Is it possible to make predictions with tflite models on openmv where the input into the model is an array and not images…from the documentation I see the tf.classify function but seems to me that’s for images…
Please help.
Is it possible to make predictions with tflite models on openmv where the input into the model is an array and not images…from the documentation I see the tf.classify function but seems to me that’s for images…
Please help.
Ok I think I made that… in the meantime is there anyone who has worked withe cubeAI library? I think that has the capability to predict arrays?
Hi,
I saw that the issue has been closed and the capability has been added. However it is not clear to me how I can utilize this function, do I simple need to install the latest firmware? Also, what function does the prediction?

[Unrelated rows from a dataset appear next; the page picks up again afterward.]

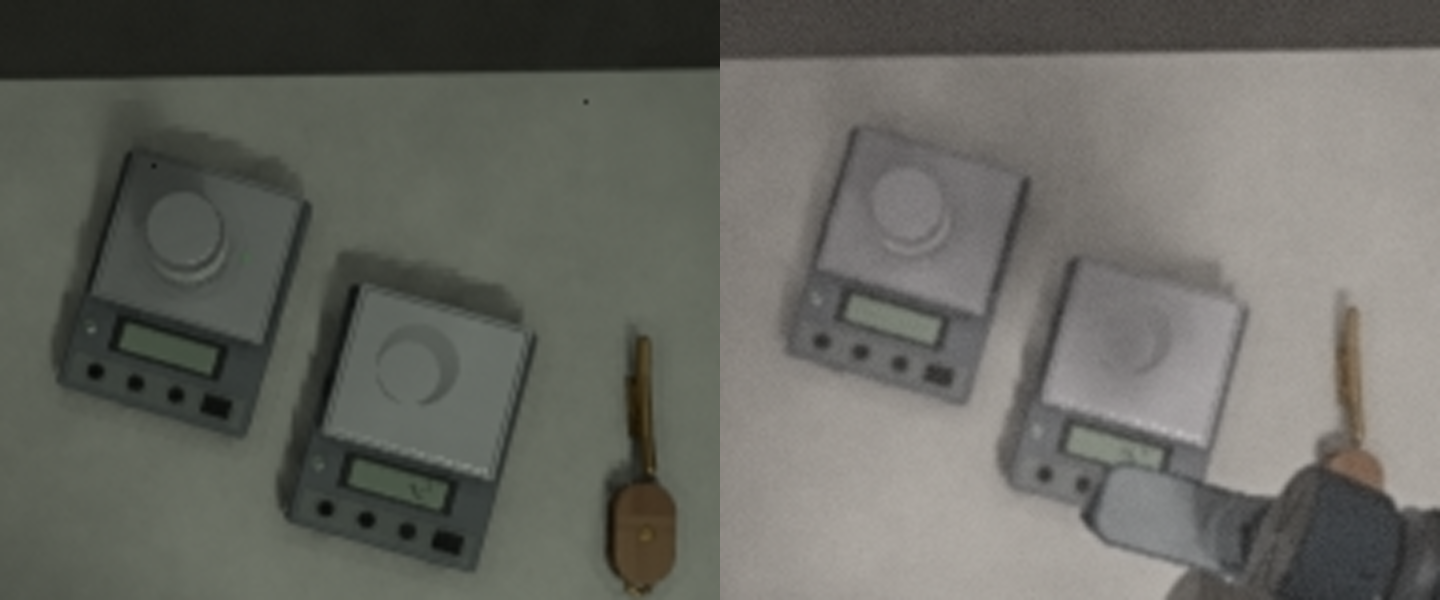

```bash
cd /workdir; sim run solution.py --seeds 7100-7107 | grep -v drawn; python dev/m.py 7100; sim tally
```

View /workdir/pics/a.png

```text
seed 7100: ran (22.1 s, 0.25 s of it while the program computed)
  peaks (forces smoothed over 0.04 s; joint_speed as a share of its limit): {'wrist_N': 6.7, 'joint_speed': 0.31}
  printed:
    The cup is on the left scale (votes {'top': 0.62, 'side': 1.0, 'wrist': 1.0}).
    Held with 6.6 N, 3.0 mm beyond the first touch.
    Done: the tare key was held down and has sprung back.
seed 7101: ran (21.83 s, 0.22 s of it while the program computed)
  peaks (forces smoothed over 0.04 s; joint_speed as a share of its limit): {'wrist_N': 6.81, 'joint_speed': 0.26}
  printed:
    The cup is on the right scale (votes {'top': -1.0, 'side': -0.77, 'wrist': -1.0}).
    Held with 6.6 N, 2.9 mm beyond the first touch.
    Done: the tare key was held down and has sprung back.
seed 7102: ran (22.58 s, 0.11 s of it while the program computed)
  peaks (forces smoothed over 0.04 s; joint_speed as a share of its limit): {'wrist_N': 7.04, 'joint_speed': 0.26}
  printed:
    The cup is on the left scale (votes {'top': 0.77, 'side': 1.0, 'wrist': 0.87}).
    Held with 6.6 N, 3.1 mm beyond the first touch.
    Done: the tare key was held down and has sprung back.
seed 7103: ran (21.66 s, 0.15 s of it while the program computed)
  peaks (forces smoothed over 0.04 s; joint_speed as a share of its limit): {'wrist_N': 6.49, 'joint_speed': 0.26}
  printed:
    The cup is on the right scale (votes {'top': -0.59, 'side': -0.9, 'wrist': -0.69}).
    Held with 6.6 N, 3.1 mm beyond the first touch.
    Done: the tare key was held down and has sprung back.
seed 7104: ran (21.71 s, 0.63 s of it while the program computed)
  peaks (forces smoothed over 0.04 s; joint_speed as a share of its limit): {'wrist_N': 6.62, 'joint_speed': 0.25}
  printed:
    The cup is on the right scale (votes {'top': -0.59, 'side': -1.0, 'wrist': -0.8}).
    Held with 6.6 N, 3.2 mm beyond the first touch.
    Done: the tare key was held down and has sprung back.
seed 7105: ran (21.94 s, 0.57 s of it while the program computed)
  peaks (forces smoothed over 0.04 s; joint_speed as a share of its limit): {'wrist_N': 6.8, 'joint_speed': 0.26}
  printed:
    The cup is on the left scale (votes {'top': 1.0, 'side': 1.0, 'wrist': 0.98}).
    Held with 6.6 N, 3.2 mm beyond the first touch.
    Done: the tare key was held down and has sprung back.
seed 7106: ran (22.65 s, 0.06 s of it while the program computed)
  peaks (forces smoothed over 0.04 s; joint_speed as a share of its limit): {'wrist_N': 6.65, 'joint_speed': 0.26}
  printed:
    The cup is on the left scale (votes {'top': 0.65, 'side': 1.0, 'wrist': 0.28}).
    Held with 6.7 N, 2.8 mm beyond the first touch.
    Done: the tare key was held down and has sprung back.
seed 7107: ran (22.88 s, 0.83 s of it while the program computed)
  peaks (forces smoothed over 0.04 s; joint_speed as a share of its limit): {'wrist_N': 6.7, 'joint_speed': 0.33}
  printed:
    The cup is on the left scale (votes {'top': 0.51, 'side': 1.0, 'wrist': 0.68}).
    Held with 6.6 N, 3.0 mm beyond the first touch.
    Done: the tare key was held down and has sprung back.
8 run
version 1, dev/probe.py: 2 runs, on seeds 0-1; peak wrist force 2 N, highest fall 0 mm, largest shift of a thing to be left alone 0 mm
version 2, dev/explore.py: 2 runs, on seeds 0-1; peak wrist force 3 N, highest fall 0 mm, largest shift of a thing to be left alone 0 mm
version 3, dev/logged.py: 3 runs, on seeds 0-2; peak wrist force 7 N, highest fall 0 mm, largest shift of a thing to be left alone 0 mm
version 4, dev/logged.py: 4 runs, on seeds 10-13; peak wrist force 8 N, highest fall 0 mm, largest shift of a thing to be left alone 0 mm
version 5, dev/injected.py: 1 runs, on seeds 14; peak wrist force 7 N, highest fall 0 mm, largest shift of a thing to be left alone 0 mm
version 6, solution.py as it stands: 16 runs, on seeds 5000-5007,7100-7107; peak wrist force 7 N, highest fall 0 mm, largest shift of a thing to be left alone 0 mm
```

It’s not documented yet. But, there’s a new method in the latest firmware:
tf.regression(model, array) or net.regression(array)

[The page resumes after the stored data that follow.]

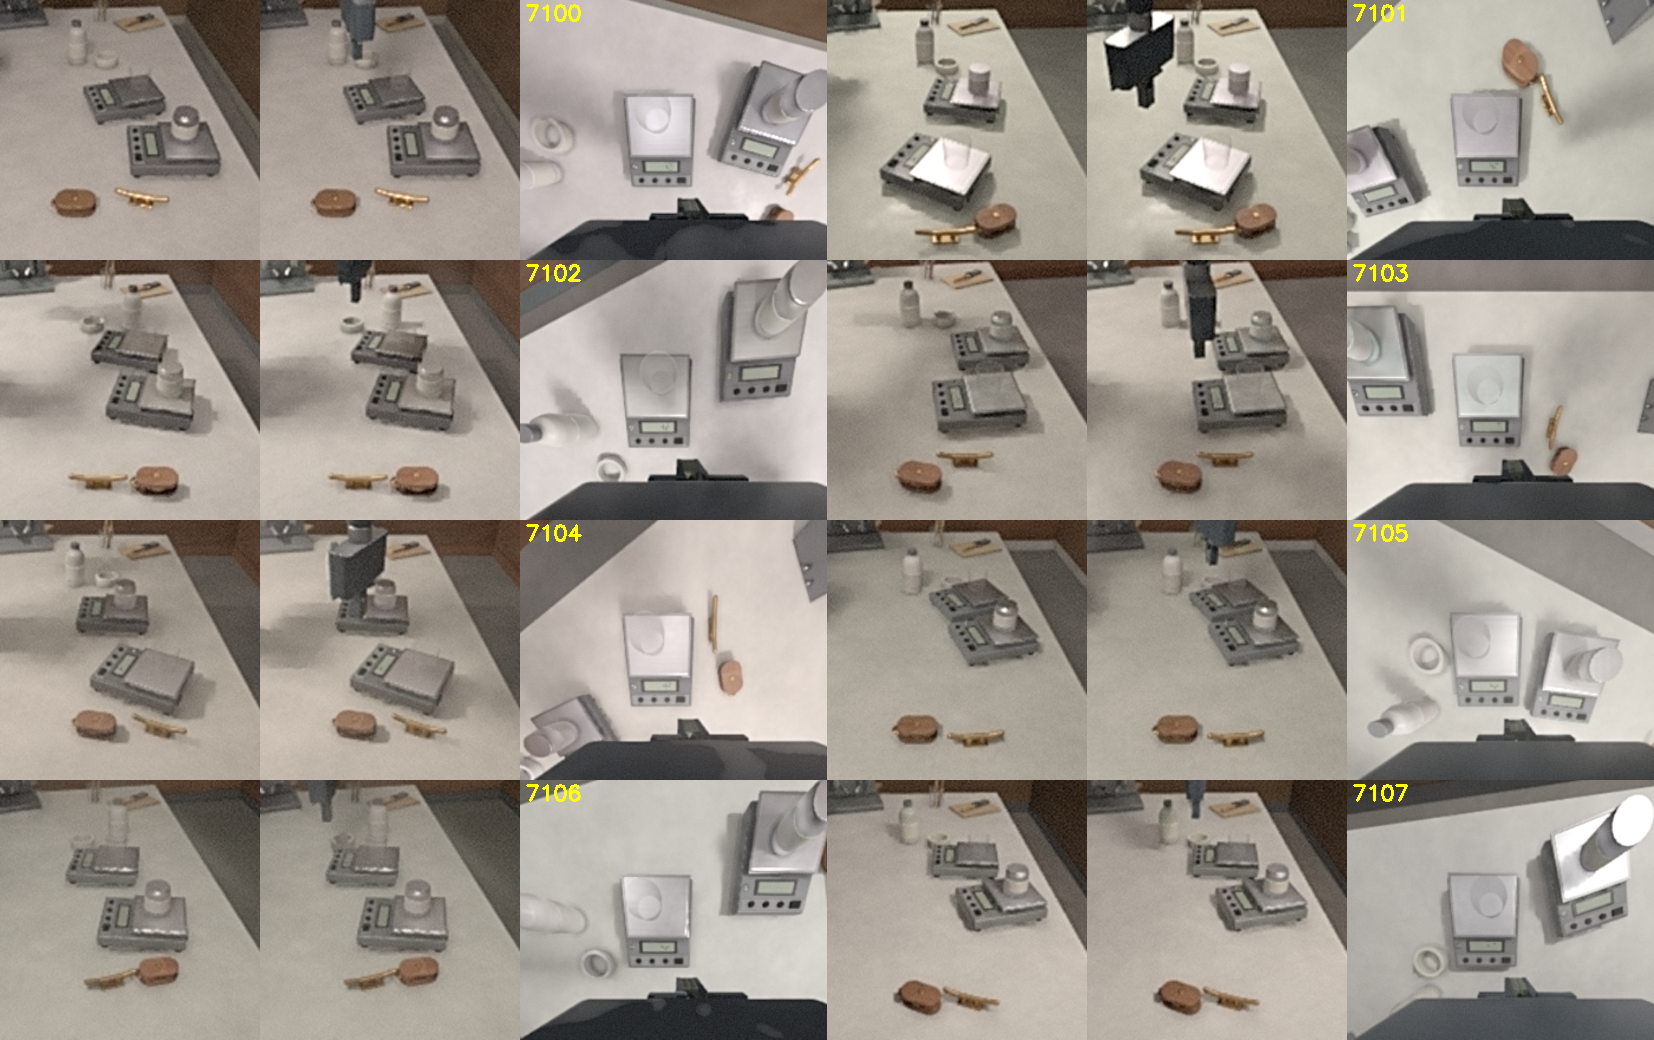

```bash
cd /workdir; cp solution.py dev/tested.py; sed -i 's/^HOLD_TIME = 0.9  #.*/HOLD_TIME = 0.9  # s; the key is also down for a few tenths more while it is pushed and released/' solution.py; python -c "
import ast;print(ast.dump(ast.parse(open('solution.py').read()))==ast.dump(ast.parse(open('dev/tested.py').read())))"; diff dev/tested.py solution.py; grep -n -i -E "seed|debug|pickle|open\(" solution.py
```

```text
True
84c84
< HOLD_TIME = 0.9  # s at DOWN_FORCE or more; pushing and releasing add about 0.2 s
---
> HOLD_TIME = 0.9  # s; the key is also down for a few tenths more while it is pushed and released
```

It will take a 1d array that fits the model’s input and it will then output another 1d array.
…
I didn’t make this method so I haven’t tested it yet.
ok, thank you. Will try it out.
Thanks, so i have a tflite neural network model where the output layer is softmax i.e. should give an array of probabilities. My feeling is if have an input 1D array and use tf.regression, the output 1D array should be an array indicating the probability of the input belonging to each class in the model. But when I try with two different inputs, I get the same answer an output array of [0,1]. This is wrong because the examples belong to different classes so should give a different answer. Is there a way I can use tf.regression for this problem or am I doing something wrong?
Hi, I don’t know exactly. The function was contributed to our firmware by a user. I just added it to the documentation. To verify if there’s a bug I would need a know working use case to compare with.